The use of c-src knockout mice for the identification of the main toxic signaling pathway of TCDD to induce wasting syndrome.

The effect of single intraperitoneal injection of 115 microg/kg of TCDD (i.e., approximately 1/2 of LD50) to male C57BL/6 mice on the liver mRNA expression changes of several growth factor related genes was assessed at 3 h, 24 h, 10 days, and 30 days posttreatment. The results revealed that the most consistently elevated mRNAs during the entire test period were those of c-Src, TGFalpha, and PDGFa. In contrast, those observed to be consistently suppressed were mRNAs for EGF receptor (EGFR), Ki-Ras, SAPKK, Sp-1, C/EBPbeta, and NFkB. Elevation of mRNAs for TGFbeta and STAT3 was observed only on day 10 and day 30. To assess the role of c-Src in the above action of TCDD, we conducted a parallel study with congenic C57BL/6 male c-src -/- mice. The results showed that in scr -/- mice the effect of TCDD was less in the case of mRNA expression of PDGF(AA), STAT3, C/EPBbeta, NMT-1, and AP-2gamma in addition to c-src as compared to scr +/+ mice.
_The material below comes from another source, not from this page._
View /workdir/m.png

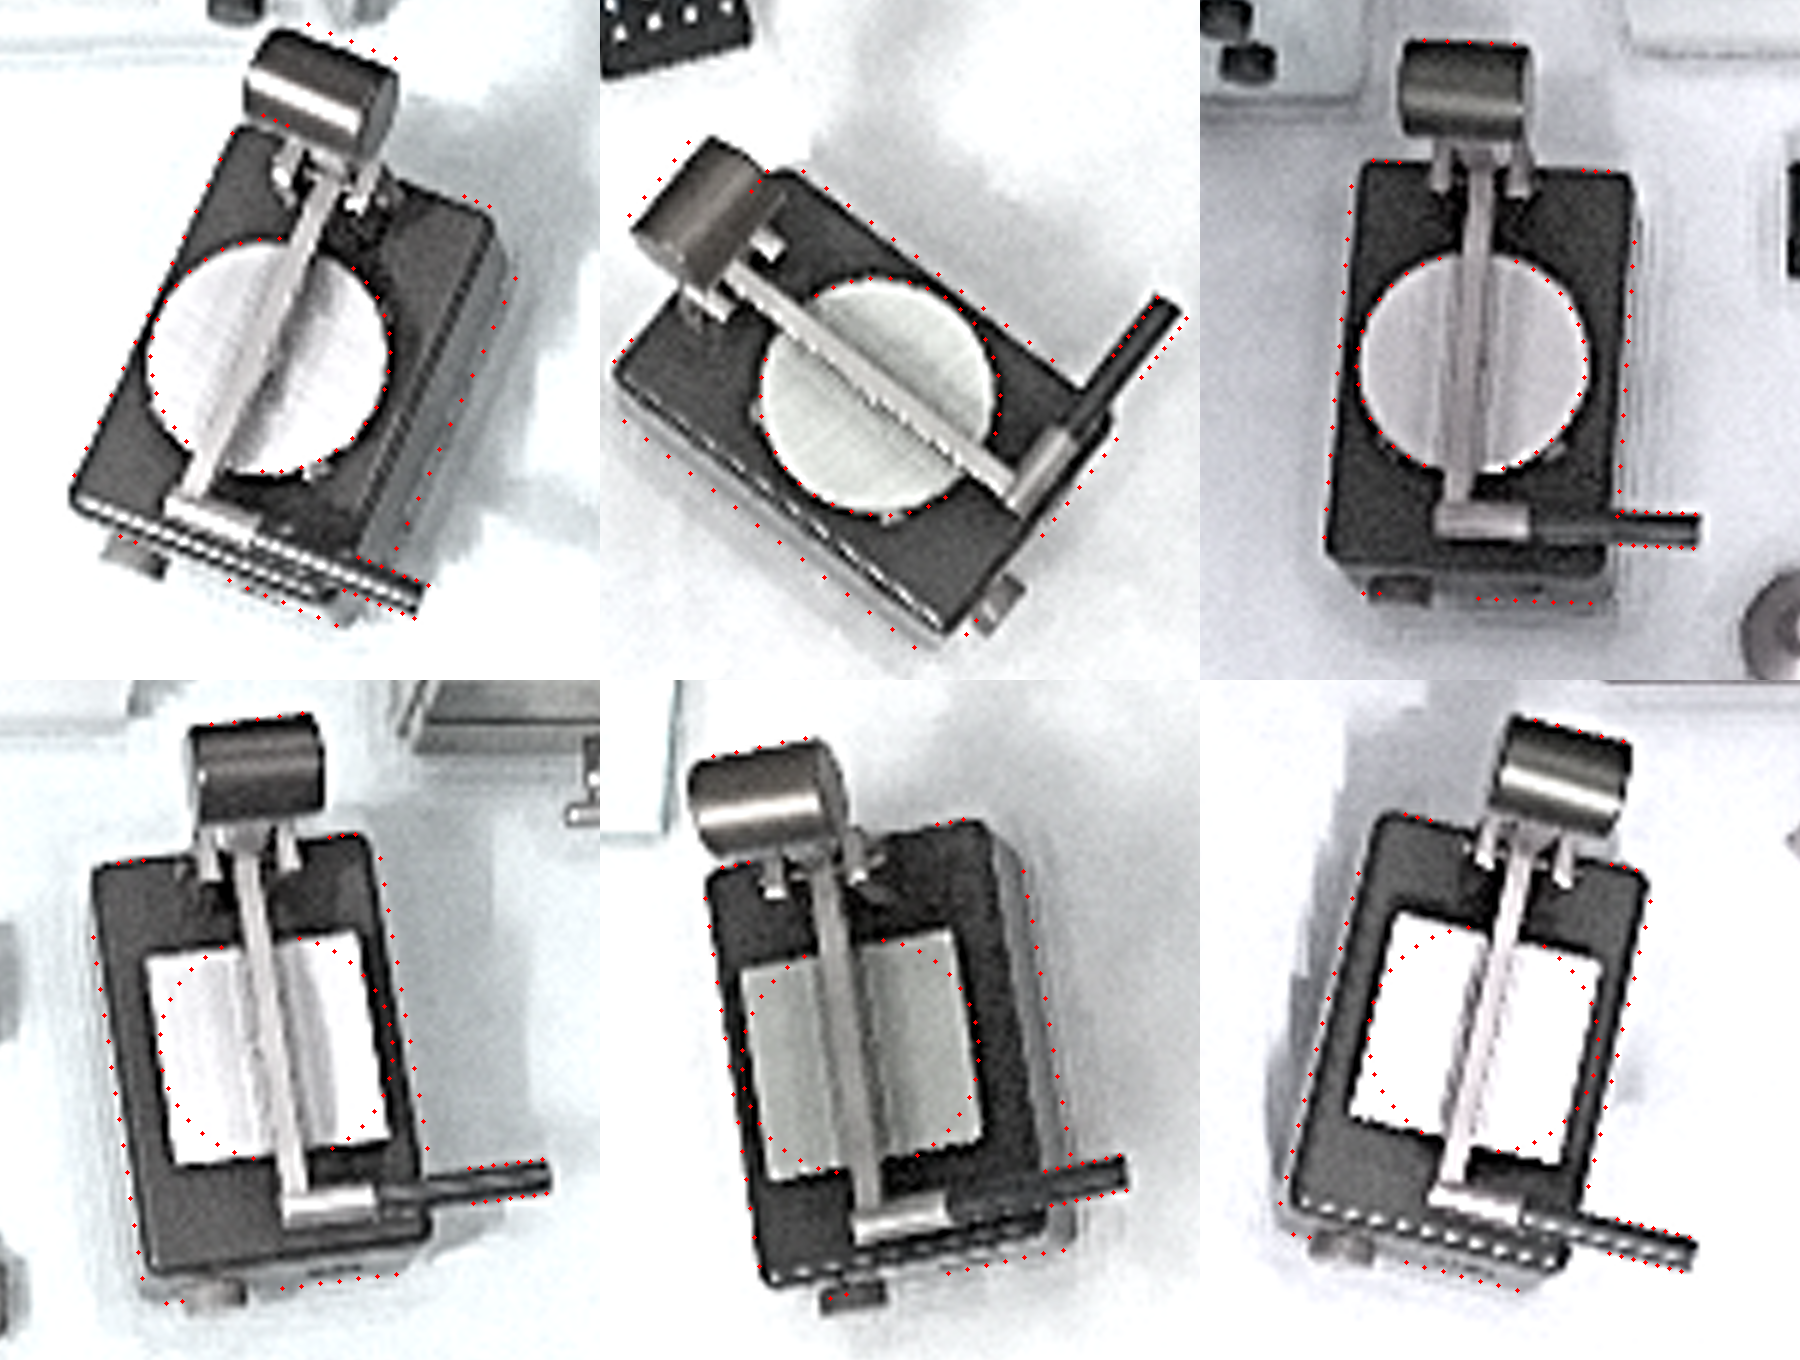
Those affected least by the absence of c-Src were SAPKK, and surprisingly, EGF receptor mRNAs, both of which were consistently downregulated in both strains. In most of the other cases, the extent of TCDD-induced changes were generally less pronounced in src -/- mice as compared to +/+ mice. These observations support the notion that c-Src is an important mediator of the effects of TCDD on TGFalpha, PDGF(AA), and C/EBPalpha, beta.